Evan Goldstein of The Chronicle of Higher Education recently interviewed Jill Lepore about her new book, the academy, identity politics, and writing.
Here is a taste:
Q. How is the academy implicated in or imperiled by this moment of epistemological crisis?
A. The academy is largely itself responsible for its own peril. The retreat of humanists from public life has had enormous consequences for the prestige of humanistic ways of knowing and understanding the world.
Universities have also been complicit in letting sources of federal government funding set the intellectual agenda. The size and growth of majors follows the size of budgets, and unsurprisingly so. After World War II, the demands of the national security state greatly influenced the exciting fields of study. Federal-government funding is still crucial, but now there’s a lot of corporate money. Whole realms of knowing are being brought to the university through commerce.
I don’t expect the university to be a pure place, but there are questions that need to be asked. If we have a public culture that suffers for lack of ability to comprehend other human beings, we shouldn’t be surprised. The resources of institutions of higher learning have gone to teaching students how to engineer problems rather than speak to people.
Q. The university has been convulsed by debates around identity politics. You point out that identity politics, by other names, has always played a role in American life.
A. It’s impossible to talk about without pissing off a whole bunch of people no matter what you say, which is a flag that something is terribly wrong about the framing of the conversation.

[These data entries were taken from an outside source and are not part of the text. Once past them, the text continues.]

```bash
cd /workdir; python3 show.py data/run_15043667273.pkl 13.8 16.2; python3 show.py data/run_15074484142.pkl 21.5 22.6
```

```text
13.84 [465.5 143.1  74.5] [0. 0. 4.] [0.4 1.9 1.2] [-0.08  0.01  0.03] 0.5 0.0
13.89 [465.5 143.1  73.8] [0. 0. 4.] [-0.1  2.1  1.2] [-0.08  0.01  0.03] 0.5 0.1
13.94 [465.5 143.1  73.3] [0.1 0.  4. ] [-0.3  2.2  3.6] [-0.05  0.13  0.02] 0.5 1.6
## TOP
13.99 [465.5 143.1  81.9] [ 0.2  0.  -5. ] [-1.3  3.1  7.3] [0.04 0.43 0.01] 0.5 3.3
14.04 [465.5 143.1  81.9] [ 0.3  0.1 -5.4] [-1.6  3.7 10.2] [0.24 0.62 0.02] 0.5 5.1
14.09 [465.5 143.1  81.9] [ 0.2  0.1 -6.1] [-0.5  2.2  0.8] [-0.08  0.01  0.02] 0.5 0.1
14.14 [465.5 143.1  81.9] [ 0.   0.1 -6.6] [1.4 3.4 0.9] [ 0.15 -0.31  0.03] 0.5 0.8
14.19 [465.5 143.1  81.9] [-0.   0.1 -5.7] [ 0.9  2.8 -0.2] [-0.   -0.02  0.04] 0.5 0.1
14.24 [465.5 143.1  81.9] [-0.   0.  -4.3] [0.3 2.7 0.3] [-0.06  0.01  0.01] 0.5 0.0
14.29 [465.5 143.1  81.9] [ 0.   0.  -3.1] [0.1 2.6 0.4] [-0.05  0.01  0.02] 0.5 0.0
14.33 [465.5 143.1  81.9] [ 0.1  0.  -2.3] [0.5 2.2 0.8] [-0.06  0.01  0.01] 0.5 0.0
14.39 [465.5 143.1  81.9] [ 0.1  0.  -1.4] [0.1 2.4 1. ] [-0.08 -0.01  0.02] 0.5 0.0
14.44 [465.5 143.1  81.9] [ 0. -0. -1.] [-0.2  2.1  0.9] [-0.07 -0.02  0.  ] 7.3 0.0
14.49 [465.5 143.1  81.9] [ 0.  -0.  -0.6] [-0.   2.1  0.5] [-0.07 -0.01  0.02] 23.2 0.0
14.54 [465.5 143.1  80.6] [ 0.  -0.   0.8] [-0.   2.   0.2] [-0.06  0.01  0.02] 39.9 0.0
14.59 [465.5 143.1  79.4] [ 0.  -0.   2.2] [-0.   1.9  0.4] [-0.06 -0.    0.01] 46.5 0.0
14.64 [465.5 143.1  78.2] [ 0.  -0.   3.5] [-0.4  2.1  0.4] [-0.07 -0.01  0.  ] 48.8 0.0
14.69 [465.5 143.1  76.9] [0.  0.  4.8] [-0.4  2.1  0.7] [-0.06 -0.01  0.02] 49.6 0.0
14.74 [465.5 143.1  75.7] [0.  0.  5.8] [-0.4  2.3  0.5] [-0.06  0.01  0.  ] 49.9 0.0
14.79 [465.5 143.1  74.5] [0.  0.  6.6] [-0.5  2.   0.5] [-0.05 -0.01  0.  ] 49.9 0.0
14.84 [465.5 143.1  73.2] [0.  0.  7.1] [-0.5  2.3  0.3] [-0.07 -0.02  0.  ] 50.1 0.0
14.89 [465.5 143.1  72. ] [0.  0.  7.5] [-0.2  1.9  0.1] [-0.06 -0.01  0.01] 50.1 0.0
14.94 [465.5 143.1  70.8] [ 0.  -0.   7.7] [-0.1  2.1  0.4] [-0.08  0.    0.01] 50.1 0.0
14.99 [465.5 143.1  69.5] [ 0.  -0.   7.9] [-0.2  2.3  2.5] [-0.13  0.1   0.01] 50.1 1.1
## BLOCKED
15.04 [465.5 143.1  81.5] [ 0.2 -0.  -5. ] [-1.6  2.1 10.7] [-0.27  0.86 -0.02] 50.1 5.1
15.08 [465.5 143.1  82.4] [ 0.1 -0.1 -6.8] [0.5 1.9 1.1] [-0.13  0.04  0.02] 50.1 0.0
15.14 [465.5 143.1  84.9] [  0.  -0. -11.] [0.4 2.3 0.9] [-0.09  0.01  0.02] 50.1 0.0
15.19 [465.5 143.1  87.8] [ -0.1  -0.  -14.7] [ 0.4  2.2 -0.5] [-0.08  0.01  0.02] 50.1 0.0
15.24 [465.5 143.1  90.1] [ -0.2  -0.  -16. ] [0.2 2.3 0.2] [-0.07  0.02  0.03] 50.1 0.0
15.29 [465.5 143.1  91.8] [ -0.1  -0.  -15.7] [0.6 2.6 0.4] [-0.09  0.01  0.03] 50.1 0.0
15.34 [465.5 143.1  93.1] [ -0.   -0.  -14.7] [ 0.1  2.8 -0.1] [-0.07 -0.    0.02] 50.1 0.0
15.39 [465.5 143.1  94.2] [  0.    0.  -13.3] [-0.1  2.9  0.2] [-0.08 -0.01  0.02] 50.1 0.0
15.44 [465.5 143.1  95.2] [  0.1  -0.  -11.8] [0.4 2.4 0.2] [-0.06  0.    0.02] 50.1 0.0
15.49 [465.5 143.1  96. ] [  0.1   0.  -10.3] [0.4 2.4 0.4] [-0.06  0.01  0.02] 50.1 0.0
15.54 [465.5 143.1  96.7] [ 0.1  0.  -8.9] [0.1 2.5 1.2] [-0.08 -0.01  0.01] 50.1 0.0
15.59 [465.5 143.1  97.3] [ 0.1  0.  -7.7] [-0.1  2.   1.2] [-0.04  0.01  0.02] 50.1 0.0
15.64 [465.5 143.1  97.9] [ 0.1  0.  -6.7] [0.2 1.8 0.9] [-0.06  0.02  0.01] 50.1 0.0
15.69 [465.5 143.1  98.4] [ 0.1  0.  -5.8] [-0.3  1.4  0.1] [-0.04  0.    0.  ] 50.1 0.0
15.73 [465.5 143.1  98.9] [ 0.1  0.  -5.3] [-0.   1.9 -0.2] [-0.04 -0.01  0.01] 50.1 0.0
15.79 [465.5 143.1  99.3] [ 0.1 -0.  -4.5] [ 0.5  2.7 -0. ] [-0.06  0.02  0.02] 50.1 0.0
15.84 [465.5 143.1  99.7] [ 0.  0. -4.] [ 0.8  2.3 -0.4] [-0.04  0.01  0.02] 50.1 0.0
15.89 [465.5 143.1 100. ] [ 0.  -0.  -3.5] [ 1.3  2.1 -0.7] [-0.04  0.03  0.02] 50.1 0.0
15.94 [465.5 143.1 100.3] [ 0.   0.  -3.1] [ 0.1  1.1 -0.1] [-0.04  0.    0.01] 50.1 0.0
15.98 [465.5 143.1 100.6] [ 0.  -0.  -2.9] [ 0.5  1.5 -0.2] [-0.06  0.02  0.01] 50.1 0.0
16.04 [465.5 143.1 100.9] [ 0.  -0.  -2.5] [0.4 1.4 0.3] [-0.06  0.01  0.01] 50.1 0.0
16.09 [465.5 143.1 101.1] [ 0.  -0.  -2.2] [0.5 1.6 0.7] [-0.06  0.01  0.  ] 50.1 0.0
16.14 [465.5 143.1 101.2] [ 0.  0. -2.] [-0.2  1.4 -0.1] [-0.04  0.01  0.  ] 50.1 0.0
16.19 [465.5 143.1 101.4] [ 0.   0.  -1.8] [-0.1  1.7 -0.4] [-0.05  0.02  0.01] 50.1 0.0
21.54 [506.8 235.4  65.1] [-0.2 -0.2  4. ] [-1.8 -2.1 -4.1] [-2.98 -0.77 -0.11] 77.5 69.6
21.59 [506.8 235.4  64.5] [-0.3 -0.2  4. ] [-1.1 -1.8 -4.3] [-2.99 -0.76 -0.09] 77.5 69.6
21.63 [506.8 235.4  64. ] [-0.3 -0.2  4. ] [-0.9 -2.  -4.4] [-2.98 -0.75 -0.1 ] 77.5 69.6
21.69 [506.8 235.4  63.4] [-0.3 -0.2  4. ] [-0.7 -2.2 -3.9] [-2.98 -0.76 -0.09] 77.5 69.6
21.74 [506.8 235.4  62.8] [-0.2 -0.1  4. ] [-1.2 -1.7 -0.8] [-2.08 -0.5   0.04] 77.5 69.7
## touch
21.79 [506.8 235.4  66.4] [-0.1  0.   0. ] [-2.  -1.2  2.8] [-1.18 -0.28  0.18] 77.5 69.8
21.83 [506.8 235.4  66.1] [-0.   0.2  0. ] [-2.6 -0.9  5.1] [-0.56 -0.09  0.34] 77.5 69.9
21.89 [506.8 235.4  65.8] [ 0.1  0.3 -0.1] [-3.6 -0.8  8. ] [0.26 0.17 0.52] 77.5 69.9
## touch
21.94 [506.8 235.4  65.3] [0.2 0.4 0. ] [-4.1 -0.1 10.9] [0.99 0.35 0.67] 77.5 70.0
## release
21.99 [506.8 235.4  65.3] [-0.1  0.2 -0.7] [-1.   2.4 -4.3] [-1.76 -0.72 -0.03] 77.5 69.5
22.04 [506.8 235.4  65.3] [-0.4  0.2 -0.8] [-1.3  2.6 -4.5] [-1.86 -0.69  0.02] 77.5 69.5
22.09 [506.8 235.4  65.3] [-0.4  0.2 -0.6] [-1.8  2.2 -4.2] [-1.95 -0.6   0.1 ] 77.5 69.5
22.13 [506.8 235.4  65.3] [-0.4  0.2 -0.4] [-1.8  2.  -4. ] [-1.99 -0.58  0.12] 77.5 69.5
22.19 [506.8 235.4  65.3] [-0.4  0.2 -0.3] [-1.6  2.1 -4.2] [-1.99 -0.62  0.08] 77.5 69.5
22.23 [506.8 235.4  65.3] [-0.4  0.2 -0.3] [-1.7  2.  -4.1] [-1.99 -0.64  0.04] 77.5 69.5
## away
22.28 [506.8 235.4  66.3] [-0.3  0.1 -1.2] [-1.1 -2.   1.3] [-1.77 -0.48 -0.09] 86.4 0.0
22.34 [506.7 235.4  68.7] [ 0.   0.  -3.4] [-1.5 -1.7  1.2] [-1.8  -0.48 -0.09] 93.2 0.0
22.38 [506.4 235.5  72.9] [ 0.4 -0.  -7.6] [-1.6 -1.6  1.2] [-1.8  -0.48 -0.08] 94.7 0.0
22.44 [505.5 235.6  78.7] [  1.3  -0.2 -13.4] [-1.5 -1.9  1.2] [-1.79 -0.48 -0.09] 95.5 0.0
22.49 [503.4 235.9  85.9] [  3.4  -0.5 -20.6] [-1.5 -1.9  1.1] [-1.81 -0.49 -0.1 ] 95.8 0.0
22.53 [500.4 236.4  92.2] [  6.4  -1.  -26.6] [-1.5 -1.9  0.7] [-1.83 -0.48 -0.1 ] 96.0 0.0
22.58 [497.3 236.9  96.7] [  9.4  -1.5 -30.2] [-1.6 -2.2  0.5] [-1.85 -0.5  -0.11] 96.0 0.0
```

Making political claims that are based on identity is what white supremacy is. To the degree that we can find that in the early decades of the country, it’s the position taken by, say, John C. Calhoun or Stephen Douglas arguing against Abraham Lincoln. The whole Lincoln-Douglas debate in 1858 comes down to Douglas saying, Our forefathers founded this country for white men and their posterity forever. And Lincoln, following on the writings of black abolitionists like Frederick Douglass and David Walker and Maria Stewart, says, No, that’s just not true! Lincoln read in the founding documents a universal claim of political equality and natural rights, the universality of the sovereignty of the people, not the particularity. Anyone who makes an identity-based claim for a political position has to reckon with the unfortunate fact that Stephen Douglas is their forebear, not Abraham Lincoln or Frederick Douglass.
Q. You get asked about your productivity a lot. I gather it’s a question you don’t like.
A. I sometimes say to people — this is like a 1930s thing to say, you can picture Barbara Stanwyck saying it in a noir film — it’s like complimenting a girl on her personality. It’s not about “You do good work,” it’s about “You do a lot of work.”
For a lot of people writing is an agony; it’s a part of what we do as scholars that they least enjoy. For me writing is a complete and total joy, and if I’m not writing I’m miserable. I have always written a lot. For years, before I wrote for The New Yorker, I wrote an op-ed every day as practice and shoved it in a drawer. It’s not about being published, it’s about the desire to constantly be writing. It’s such a strongly felt need that if it was something socially maladaptive it would be considered a vice.
Read the entire interview here.
Ms. Lepore is a woman of the Left, and her historical scholarship is filtered through that lens. Incredibly — or, perhaps I should say unsurprisingly — when asked in this interview about the academic left’s embrace of identity politics, she dismissed it as “a manufactured controversy.”
Really? Has this woman surveyed what has been going on at Harvard (and every other elite institution of higher ed) — where she teaches — for lo the last two decades? Apparently not. Her refusal to grapple with reality, to wit: the Left, particularly on college campuses, has elevated identity politics to a faith-based creed, calls into question both her objectivity and her credibility as an analyst. (She should read Mark Lilla, no conservative apologist he.)